A significant reduction in the number of eggs in the early developmental stages following treatment of S. mansoni infected mice with single oral dose of 150 mg/kg of mefloquine 8 weeks post-infection was recorded by Van Nassauw et al. (2008).

Our findings were similar to El-Lakkany et al. (2011) who reported that mefloquine in doses of 200 and 400 mg/kg caused a significant increase in the percentages of dead eggs to 67.25 and 84.29 % respectively in S. mansoni infected mice.

The significant increase in the percentage of dead ova following praziquantel treatment reported in our study was similar to El-Lakkany et al. (2011). The authors stated that treatment of schistosomiasis mansoni with 200 and 1,000 mg/kg of praziquantel caused a significant decrease in percentages of dead ova to be 84.38 and 96.13 % respectively.

Treatment of S. mansoni infected mice with single oral dose of 200 mg/kg of mefloquine and 500 mg/kg of praziquantel resulted in a significant increase in percentage of dead eggs to be 100 % in the present study. Similarly, there were complete loss of immature eggs and increase in the percentages of dead eggs to be 94.22 and 99.25 % in the groups treated with praziquantel and mefloquine in low and high doses respectively (El-Lakkany et al. 2011).

Schistosomiasis causes histopathological changes in the liver of the host (Sadun and Williams 1966; Cheever and Andrade 1967). Schistosome eggs are deposited in the pre-sinusoidal spaces of the liver inducing a granulomatous inflammatory reaction around these eggs (Andrade 1965; Dunn et al. 1979; El-Meneza et al. 1989).

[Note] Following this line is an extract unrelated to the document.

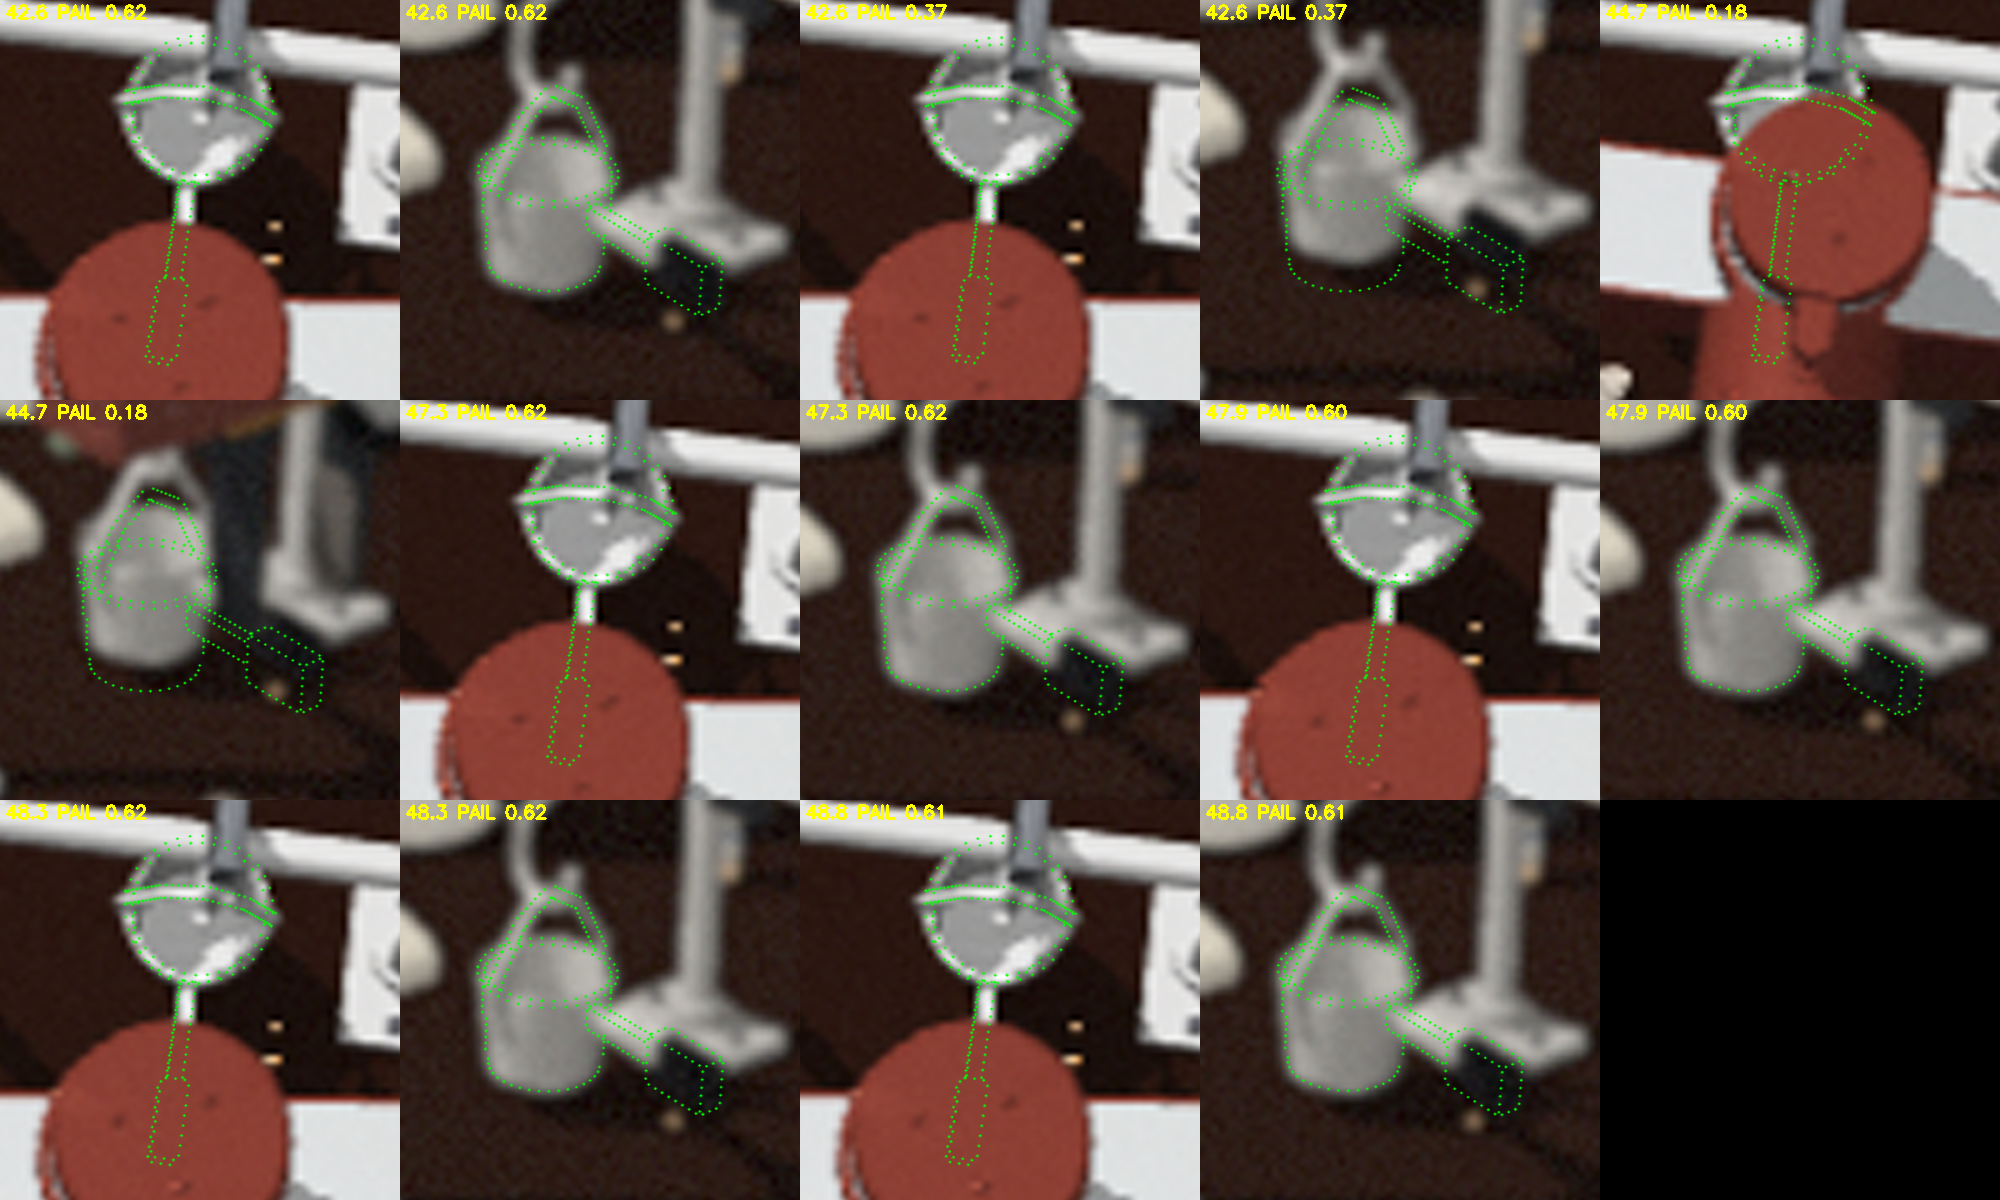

In the present work, mefloquine treatment caused a statistically significant reduction in the granulomas diameter (30.41 %) while praziquantel reduced the granuloma diameter by 46.19 %. In accordance with these results, El-Lakkany et al. (2011) stated that treatment with mefloquine or praziquantel alone reduced the diameters of the granulomas by 26.26 and 28.08 % respectively.

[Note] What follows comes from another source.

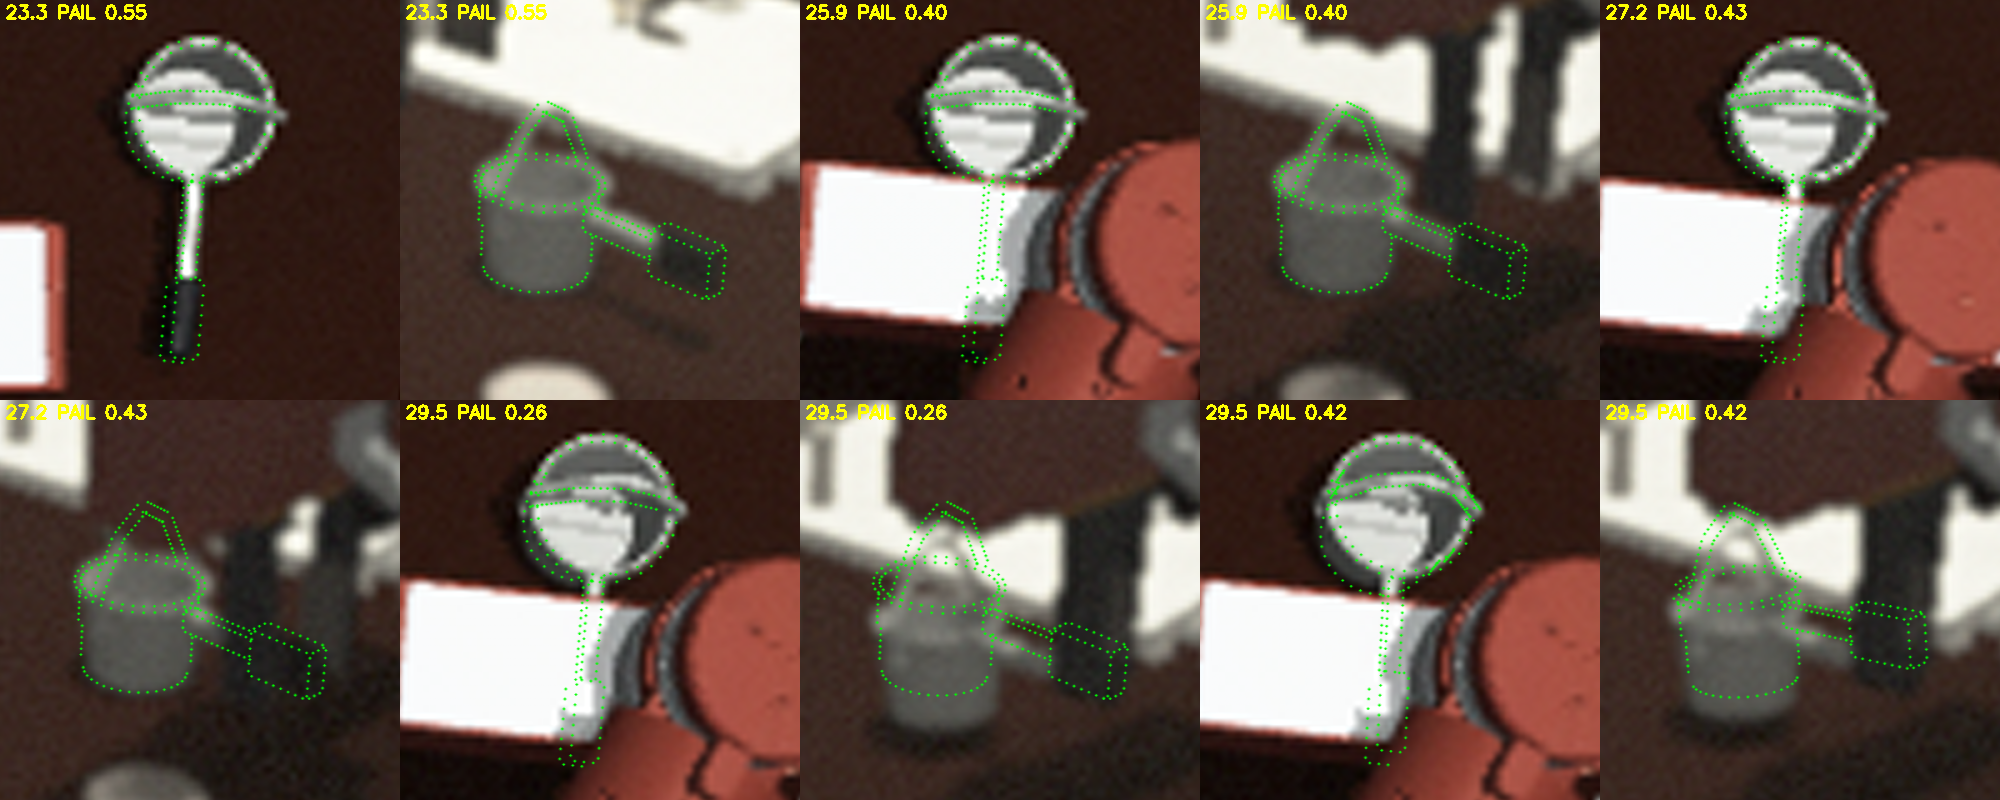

In our study, combined treatment with mefloquine and praziquantel caused significant reduction of the granulomas diameter. In agreement with our results, a significant reduction in the granuloma diameters following treatment with low and high doses mefloquine and praziquantel was reported by El-Lakkany et al. (2011).

Tissue granuloma around Schistosoma eggs is a delayed hypersensitivity reaction induced by egg-secreted soluble antigens (Warren and Boros 1975). Elimination of parasites following specific treatment of schistosomiasis causes a slight reduction in hepatic fibrosis (Homeida et al. 1991).

Thus, the small sized granulomas detected in liver sections of treated mice can be explained by the loss of the ability of the eggs to induce inflammatory reaction. The treated worms lay poorly developed eggs with reduced or even no ability to induce granuloma formation or (Warren 1996).

Decreased number of the granulomas was in accordance with diminished egg counts in liver and intestinal tissues and could be attributed to the elimination of adult worms by drug administration and consequent decreased egg deposition leading to sustained diminution of eggs induced immunopathology (Pearce 2005).

Morcos et al. (1985) demonstrated that praziquantel treatment resulted in partial reversal of liver fibrosis in S. mansoni infected mice. Improvements and/or resolutions of schistosomal-induced periportal thickening/fibrosis in praziquantel treated models have also been demonstrated by (Frenzel et al. 1999; Berhe et al. 2008). It is theorized that the beneficial effects are likely related to the clearance of schistosomal worms and subsequent reduction of egg deposition. Praziquantel is believed to exert antifibrotic effects by affecting (decreasing) activation of hepatic stellate cells through inhibition of profibrotic gene expression (Liang et al. 2011).